13 more synonyms for 'composed'
| Synonym | When it fits | Resume bullet |
|---|---|---|
| Built | You created a dashboard, model, or query from scratch | Built a Snowflake data model tracking 340K monthly active users across 12 product surfaces, cutting report refresh time from 14 hours to 22 minutes |
| Designed | You made structural or methodological decisions | Designed a cohort retention framework in dbt analyzing 89K trial signups, surfacing a 19% week-2 drop linked to onboarding friction |
| Developed | You iterated on something technical over time | Developed a churn prediction model in BigQuery ML with 0.81 ROC AUC, scoring 54K accounts monthly and flagging 230 at-risk enterprise customers |
| Engineered | You solved a technical problem with a durable solution | Engineered a Looker Explore consolidating 6 legacy views into one source of truth, reducing duplicate metric definitions by 71% |
| Automated | You replaced manual work with code | Automated weekly A/B test readouts using Python + Looker API, eliminating 8 hours/week of manual exports across 4 analysts |
| Constructed | You assembled something with multiple parts | Constructed a unified attribution model joining Google Analytics, Segment, and Salesforce data across 1.2M sessions, reconciling a $340K revenue gap |
| Produced | You delivered a repeating artifact (report, dashboard) | Produced a daily revenue operations dashboard in Tableau tracking 18 KPIs, adopted by C-suite and shared in weekly board updates |
| Generated | You created outputs (reports, insights, forecasts) | Generated a demand forecast model in R reducing MAPE from 22% to 9% across 450 SKUs, improving inventory turns by 1.3x |
| Formulated | You defined a framework, methodology, or metric | Formulated a customer health score weighting usage, NPS, and support tickets, improving churn prediction accuracy by 34% |
| Assembled | You combined disparate pieces into a whole | Assembled a cross-functional KPI dashboard pulling from 5 data sources (Stripe, HubSpot, Zendesk, Mixpanel, Postgres), refreshing every 15 minutes |
| Created | You made something new that didn't exist | Created a SQL-based funnel analysis tracking 14 conversion steps from signup to activation, identifying a 41% drop at email verification |
| Scripted | You wrote code to automate or transform data | Scripted a Python ETL pipeline migrating 3.2M rows from MySQL to BigQuery nightly, with automated schema validation and Slack alerts |
| Structured | You organized data or logic into a repeatable format | Structured a naming taxonomy for 200+ dbt models, reducing onboarding time for new analysts from 3 weeks to 5 days |
Three rewrites
Before:
Composed monthly performance reports for leadership team.
After:
Built a monthly exec dashboard in Looker tracking MRR, CAC, and LTV across 8 acquisition channels, reducing report prep time from 6 hours to 12 minutes.

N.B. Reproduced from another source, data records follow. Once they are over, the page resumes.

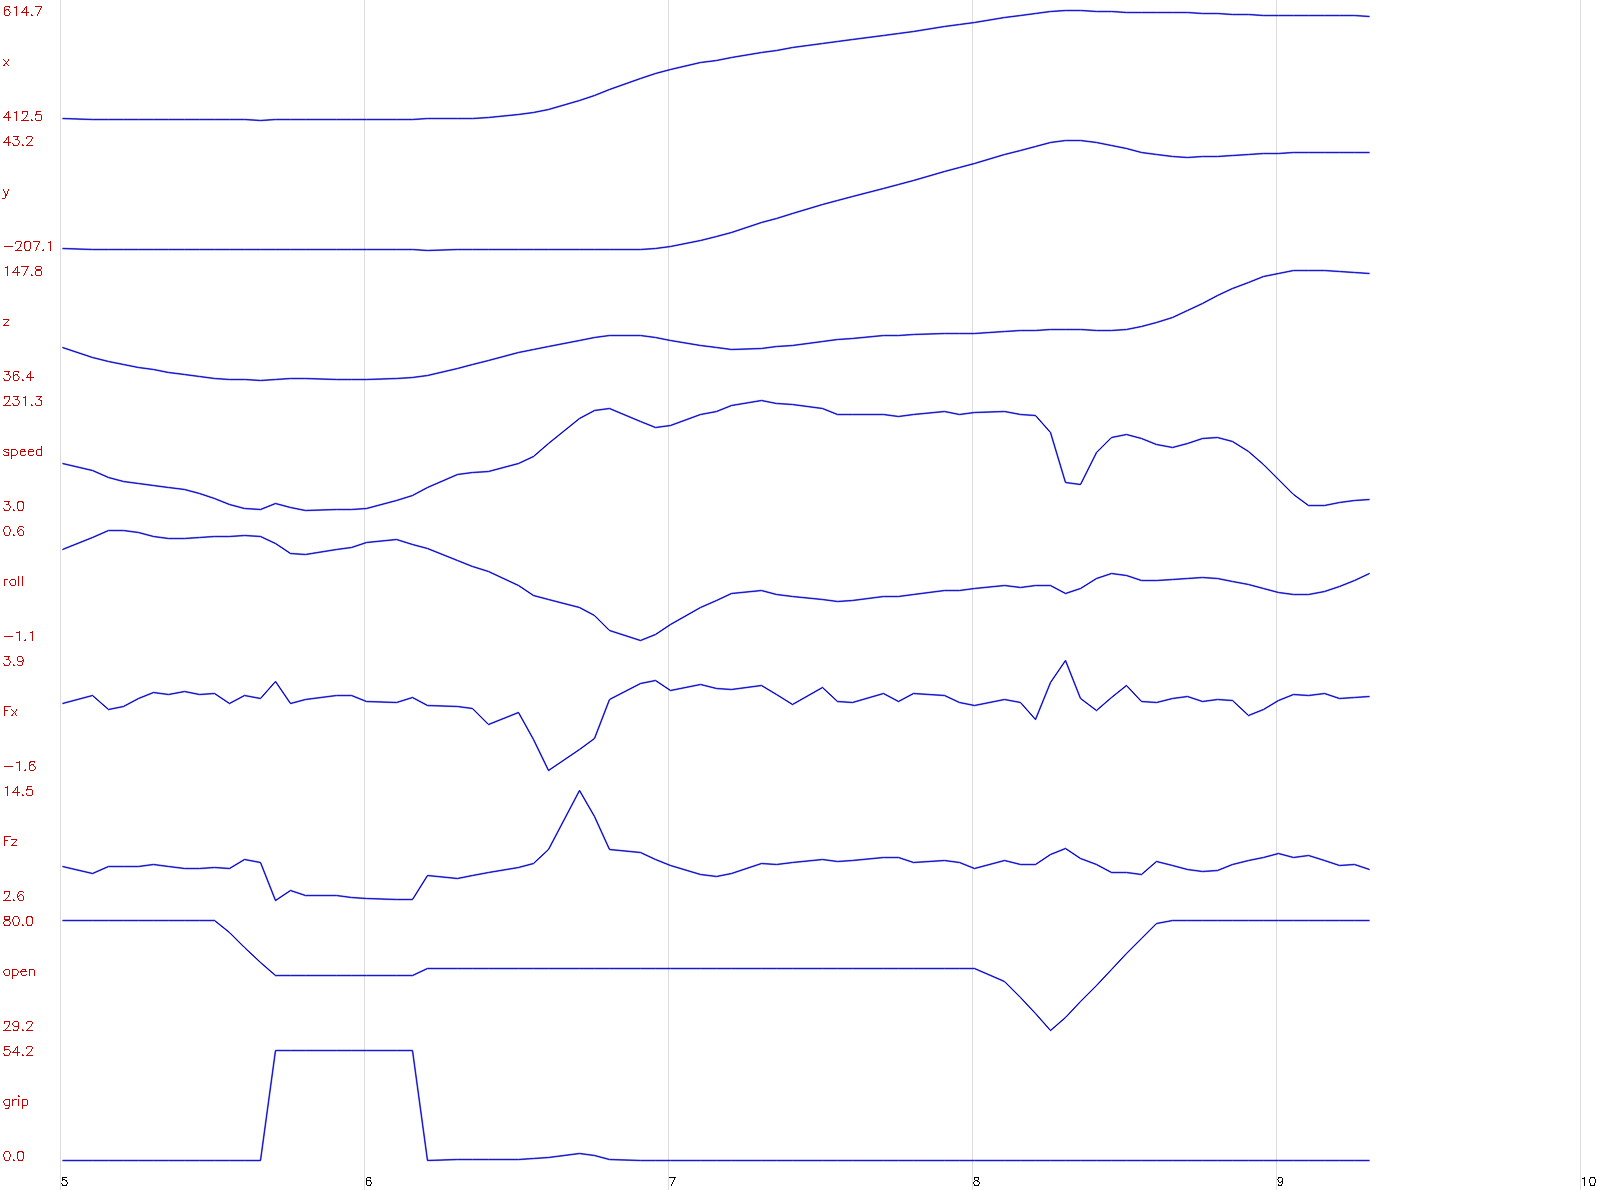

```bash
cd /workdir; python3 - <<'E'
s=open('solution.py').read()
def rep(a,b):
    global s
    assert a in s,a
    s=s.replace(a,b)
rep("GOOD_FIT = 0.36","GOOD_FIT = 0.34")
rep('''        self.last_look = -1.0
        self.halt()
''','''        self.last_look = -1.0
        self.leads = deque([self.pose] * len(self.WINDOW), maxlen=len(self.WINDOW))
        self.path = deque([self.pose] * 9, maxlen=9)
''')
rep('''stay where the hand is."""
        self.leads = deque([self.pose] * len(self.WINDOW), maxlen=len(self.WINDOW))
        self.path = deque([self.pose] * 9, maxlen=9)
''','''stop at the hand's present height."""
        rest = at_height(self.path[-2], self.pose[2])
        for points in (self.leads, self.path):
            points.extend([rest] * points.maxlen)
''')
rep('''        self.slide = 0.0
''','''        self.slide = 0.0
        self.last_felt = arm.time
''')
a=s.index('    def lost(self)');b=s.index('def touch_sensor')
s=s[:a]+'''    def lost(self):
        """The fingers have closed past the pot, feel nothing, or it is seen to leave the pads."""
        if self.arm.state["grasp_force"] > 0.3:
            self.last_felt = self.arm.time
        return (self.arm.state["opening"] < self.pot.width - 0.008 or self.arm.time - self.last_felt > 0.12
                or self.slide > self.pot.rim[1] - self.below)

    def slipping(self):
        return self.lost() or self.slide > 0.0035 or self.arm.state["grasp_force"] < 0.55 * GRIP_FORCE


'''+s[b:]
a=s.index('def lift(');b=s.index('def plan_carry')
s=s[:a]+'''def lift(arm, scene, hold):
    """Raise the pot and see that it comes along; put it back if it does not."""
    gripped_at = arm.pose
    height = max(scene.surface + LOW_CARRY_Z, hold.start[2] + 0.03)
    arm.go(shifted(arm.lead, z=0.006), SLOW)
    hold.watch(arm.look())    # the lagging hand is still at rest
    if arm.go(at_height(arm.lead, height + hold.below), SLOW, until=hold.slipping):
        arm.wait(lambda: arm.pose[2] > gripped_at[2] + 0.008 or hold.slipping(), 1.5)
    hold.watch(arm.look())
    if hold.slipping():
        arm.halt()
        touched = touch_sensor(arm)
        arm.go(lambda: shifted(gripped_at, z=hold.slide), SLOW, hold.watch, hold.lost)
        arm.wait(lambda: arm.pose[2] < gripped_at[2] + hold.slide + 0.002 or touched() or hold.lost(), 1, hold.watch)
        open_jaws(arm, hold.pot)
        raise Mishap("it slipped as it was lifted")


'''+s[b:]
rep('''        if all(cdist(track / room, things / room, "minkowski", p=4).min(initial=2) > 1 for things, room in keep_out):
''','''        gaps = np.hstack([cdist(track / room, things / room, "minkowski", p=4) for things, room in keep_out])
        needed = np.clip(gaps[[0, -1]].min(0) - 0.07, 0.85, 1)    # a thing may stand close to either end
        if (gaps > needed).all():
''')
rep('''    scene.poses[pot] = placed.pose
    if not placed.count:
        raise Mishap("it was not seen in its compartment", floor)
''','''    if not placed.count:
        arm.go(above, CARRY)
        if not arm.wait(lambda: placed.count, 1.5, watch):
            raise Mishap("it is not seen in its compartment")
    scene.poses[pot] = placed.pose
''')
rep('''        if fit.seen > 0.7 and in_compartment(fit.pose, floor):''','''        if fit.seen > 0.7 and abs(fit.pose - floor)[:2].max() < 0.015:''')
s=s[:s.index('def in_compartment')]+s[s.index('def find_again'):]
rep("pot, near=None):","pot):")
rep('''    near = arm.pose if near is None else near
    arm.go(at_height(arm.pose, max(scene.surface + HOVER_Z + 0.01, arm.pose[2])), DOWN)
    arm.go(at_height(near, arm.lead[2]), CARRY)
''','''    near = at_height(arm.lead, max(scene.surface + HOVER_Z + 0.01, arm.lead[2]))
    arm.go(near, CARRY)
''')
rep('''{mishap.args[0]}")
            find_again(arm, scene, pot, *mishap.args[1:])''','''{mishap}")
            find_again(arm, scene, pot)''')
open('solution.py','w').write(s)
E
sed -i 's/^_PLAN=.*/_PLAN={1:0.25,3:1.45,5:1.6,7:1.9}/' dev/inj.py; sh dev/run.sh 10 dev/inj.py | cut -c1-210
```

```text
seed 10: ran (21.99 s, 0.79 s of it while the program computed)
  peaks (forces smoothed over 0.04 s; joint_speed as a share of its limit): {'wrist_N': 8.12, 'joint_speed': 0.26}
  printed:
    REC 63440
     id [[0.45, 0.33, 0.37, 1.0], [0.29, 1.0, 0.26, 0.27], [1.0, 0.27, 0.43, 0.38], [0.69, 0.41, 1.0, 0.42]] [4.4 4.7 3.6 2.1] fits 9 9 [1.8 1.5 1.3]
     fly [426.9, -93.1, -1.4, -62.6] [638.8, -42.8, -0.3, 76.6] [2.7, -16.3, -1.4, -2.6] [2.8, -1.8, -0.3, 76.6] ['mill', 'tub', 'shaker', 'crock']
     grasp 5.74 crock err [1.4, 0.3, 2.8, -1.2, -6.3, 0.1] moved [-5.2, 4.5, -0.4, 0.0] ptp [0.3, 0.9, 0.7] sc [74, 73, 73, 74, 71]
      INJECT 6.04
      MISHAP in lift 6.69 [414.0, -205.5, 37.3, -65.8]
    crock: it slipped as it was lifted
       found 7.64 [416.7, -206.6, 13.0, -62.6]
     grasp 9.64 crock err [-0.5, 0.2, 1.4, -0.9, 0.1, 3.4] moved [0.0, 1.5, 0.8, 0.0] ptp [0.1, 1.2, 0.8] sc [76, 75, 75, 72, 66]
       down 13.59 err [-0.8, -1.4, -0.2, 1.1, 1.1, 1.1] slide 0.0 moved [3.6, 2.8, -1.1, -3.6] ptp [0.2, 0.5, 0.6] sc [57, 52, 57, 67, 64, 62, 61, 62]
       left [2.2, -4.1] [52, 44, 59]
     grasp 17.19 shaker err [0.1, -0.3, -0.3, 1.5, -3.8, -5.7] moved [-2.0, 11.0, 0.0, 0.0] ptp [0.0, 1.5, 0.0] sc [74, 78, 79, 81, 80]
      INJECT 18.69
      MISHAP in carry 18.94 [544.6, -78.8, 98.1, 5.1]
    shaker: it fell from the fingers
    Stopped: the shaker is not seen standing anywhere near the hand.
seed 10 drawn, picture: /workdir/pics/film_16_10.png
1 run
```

The rewrite swaps "composed" for "built" and names the tool, the metrics, and the time saved. "Composed reports" could mean anything; "built a dashboard" is a technical artifact a recruiter can picture.
Before:
Composed analysis of customer behavior trends.
After:
Designed a cohort analysis in SQL examining 67K users across 9 product features, surfacing that users who enabled notifications had 2.4x higher 30-day retention.
"Composed analysis" is a black box. "Designed a cohort analysis" tells the recruiter you made methodological choices, and the finding (2.4x retention) proves the work mattered.
Before:
Composed data queries to support various business needs.
After:
Automated 22 recurring SQL queries in dbt, eliminating 14 hours/week of manual pulls and standardizing metric definitions across the analytics team.
"Composed queries" sounds like you wrote some SQL once. "Automated recurring queries" shows you replaced repetitive work with infrastructure, and the 14-hour savings quantifies the impact.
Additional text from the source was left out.